Mais il semblait que j’eusse réservé toute ma sensibilité pour le 31. La date portait : « 31 mai, 11 heur. du soir. Sara non revenue ! Ma Sara perdue ! Et moi, au désespoir ! … » Je me recueillis d’abord quelques instants : un nuage de douleur et de larmes se formait… Mon cœur était serré, ma poitrine haletante… Mes yeux s’obscurcissent… mes larmes coulent, et je m’écrie :

« Depuis un an, mon malheur est complet ! Mon cœur, mon pauvre cœur avait cru trouver un asile ! Il s’y était jeté, pour ne le quitter jamais ! Il aimait, il adorait un objet… Ha ! Qu’il la trouvait aimable, cette fille qui l’a trompé ! C’est aujourd’hui l’anniversaire de l’anéantissement de mon cœur ! Aujourd’hui, aujourd’hui, malheureux ! tu ne le sentis plus que pour souffrir ! Et je pleurais, je fondais en larmes, le visage voilé d’une main, traçant quelquefois de l’autre sur la pierre l’excès de mes douleurs.
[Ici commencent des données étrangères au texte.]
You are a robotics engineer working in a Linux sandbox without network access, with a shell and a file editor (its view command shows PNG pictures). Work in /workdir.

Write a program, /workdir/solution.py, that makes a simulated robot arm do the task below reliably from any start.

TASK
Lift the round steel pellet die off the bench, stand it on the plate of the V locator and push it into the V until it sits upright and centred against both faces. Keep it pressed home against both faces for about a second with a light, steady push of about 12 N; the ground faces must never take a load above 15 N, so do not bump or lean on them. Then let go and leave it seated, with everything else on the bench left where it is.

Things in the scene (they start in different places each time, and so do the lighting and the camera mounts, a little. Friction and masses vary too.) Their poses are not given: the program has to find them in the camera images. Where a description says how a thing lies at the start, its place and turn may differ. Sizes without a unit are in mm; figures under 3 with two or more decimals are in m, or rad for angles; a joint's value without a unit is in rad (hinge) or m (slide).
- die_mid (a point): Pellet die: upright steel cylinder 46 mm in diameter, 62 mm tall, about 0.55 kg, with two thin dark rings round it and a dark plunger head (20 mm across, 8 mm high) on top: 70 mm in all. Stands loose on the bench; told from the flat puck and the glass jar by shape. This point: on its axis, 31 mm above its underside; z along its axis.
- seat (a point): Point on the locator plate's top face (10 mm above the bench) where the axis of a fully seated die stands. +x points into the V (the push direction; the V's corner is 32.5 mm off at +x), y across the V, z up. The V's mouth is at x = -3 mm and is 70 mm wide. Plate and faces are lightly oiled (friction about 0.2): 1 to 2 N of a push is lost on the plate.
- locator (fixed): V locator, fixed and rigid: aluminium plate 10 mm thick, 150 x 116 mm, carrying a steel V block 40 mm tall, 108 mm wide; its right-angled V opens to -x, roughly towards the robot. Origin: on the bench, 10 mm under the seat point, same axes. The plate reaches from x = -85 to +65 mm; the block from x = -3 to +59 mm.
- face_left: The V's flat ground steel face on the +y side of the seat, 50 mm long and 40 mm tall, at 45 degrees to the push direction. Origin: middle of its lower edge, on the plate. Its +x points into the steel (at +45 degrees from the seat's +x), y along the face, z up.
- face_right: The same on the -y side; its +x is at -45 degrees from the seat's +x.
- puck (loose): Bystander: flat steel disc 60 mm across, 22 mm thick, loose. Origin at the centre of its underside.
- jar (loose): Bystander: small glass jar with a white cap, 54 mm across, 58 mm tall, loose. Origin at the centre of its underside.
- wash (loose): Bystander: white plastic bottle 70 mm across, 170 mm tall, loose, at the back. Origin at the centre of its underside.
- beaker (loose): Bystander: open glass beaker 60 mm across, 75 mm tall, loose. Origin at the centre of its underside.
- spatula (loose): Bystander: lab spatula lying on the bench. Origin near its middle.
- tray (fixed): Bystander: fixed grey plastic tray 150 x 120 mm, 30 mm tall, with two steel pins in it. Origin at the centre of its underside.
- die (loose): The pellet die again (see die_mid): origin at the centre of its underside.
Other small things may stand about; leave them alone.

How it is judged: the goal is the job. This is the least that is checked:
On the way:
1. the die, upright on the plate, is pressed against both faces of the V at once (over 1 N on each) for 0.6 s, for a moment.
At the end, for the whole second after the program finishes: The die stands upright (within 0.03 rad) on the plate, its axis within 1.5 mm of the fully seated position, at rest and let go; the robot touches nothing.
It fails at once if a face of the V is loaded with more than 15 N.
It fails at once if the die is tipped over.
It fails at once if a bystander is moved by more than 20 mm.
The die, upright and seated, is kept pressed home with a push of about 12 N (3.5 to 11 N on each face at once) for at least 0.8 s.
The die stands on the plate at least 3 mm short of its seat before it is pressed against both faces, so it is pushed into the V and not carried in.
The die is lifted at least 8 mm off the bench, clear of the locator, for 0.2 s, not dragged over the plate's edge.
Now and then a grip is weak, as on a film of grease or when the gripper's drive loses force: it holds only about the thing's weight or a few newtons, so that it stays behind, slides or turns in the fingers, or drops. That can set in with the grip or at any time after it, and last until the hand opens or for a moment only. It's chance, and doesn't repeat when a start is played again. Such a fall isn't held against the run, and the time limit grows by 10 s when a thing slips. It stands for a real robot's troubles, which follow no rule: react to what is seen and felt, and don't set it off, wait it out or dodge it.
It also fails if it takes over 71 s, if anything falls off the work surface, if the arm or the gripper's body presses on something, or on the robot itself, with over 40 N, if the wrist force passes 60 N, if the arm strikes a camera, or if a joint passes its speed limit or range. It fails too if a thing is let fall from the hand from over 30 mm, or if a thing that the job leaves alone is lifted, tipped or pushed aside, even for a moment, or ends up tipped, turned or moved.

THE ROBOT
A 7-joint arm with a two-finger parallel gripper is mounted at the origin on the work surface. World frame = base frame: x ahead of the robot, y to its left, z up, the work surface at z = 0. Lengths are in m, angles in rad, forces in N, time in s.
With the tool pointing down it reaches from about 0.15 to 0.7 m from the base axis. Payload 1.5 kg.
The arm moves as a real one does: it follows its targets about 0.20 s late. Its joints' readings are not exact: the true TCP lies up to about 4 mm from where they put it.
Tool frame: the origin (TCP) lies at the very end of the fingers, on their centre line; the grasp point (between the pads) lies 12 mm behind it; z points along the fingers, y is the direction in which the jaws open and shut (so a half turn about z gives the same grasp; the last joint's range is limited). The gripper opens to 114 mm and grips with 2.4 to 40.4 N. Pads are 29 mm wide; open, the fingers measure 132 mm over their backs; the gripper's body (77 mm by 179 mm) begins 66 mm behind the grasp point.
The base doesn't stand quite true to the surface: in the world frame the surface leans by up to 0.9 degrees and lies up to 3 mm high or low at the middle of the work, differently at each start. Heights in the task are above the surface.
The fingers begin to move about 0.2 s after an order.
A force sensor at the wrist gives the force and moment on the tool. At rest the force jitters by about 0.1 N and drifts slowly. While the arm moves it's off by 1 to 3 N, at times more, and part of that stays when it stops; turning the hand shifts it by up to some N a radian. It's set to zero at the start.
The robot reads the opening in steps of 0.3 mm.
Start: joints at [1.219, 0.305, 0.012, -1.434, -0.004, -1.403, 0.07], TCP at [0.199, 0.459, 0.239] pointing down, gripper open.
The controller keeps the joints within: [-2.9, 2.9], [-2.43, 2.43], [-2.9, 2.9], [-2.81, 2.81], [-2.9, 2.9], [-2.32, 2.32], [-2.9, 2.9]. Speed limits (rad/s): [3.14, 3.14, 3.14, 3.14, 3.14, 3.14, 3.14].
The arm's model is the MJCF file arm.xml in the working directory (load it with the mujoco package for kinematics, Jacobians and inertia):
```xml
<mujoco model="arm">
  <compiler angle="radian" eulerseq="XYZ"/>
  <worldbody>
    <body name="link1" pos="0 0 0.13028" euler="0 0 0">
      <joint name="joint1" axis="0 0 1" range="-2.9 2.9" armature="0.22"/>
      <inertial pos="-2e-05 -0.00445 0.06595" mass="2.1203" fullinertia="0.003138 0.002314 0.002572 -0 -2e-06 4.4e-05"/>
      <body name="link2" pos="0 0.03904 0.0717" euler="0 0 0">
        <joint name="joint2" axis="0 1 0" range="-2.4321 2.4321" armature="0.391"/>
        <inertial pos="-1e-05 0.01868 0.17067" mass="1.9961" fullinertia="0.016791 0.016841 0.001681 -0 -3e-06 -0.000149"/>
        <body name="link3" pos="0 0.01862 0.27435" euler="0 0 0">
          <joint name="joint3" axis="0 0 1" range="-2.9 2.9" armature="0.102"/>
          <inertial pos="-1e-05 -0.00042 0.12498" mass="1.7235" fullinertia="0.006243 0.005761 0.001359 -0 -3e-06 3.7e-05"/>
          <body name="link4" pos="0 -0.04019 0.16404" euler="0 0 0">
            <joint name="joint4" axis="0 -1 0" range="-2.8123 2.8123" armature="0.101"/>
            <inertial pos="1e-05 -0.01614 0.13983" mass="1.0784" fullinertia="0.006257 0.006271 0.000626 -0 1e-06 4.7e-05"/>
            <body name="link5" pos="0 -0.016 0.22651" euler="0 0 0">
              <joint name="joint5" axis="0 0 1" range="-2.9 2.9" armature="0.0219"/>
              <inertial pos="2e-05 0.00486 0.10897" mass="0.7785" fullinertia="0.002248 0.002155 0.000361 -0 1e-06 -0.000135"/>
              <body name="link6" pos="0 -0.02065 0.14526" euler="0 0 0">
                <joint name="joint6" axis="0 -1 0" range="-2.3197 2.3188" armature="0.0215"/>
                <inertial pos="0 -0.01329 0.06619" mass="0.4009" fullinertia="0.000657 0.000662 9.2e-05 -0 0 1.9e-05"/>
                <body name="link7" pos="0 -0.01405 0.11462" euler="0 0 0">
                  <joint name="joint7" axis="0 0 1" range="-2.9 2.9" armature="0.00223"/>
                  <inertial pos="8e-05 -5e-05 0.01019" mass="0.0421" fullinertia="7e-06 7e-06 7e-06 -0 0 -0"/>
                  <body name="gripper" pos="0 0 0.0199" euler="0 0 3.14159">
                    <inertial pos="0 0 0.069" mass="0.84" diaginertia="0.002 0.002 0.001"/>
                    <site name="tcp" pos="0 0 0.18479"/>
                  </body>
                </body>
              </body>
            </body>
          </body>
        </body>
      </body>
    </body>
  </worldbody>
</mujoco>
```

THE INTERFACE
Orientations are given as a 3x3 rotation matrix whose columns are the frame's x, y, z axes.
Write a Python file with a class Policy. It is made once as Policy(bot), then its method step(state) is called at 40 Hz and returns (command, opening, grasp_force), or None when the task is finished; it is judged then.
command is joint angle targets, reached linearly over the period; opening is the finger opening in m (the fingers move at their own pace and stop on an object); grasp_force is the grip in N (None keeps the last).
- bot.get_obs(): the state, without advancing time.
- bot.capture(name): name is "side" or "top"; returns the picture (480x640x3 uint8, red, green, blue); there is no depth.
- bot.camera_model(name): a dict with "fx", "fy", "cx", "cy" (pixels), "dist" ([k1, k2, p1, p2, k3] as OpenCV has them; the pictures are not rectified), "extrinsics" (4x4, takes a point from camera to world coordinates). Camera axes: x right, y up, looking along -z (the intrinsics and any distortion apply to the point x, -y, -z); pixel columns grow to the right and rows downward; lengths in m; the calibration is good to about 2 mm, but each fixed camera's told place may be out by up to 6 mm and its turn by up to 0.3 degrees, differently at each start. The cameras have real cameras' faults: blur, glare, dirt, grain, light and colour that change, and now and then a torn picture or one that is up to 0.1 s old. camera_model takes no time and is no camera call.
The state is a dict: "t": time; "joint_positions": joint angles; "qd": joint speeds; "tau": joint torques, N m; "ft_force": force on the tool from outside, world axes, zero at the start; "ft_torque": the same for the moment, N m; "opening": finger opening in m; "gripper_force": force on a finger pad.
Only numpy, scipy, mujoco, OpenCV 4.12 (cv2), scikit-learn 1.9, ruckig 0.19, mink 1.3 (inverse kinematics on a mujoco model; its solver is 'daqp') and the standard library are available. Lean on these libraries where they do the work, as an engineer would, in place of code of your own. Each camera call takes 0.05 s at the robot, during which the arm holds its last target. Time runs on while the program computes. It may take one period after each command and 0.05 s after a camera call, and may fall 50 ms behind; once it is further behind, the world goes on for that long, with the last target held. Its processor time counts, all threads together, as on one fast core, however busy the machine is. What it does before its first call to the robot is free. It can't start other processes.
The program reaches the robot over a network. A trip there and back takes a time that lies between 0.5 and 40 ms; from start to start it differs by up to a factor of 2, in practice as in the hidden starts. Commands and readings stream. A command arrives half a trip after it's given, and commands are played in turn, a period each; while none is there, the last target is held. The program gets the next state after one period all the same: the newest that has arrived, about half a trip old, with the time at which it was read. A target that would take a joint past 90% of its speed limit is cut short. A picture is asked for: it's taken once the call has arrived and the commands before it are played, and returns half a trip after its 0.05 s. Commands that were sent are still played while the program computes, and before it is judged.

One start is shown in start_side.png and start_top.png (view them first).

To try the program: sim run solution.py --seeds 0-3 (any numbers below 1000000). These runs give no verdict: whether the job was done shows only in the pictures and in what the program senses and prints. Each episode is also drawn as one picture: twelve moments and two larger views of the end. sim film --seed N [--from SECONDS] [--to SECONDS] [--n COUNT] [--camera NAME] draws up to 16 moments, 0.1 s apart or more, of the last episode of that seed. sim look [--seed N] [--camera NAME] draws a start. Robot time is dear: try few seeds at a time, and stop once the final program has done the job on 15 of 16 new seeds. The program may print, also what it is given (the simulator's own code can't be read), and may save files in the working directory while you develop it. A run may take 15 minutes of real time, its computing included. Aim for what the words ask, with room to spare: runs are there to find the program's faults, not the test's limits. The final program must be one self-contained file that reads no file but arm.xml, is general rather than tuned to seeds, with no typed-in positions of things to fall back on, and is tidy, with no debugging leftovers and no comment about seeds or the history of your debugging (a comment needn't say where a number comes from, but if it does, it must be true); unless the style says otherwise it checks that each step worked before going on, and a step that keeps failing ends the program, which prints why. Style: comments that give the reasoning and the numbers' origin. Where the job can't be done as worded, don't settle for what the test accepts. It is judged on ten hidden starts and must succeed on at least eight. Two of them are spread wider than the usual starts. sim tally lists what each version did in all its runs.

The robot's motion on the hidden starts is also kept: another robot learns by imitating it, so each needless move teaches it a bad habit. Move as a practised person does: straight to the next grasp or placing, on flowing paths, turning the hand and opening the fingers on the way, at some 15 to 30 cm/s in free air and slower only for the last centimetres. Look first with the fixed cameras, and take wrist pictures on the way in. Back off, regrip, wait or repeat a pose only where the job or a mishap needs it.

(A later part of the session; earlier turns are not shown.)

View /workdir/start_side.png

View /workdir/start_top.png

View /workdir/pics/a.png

Avec quelle vivacité cet anniversaire me retraçait la trahison de Sara ! Je la sentais peut-être plus cruellement que je ne l’avais alors senti ; je ne pouvais que sangloter…

C’est en ce moment cruel que j’aperçus devant moi, sur le pont Marie, Sara, sa mère et Florimond. Un élan de tendresse involontaire, désavoué par ma raison, me porta vers l’ingrate. J’abordai la mère. J’en fus accueilli. Je ne lui parlai que de Sara ; je dis ce que je pensais ; je l’aimais, en cet instant (ceux qui connaissent le cœur humain n’en seront point étonnés, après ce que je venais d’éprouver). Cette femme parut charmée de ce que je lui disais ; encouragé par là, je sentis de la joie, de l’amour, de la tendresse… Mme Debée, adoucie par les dispositions que je montrais pour sa fille, me parlait avec affection.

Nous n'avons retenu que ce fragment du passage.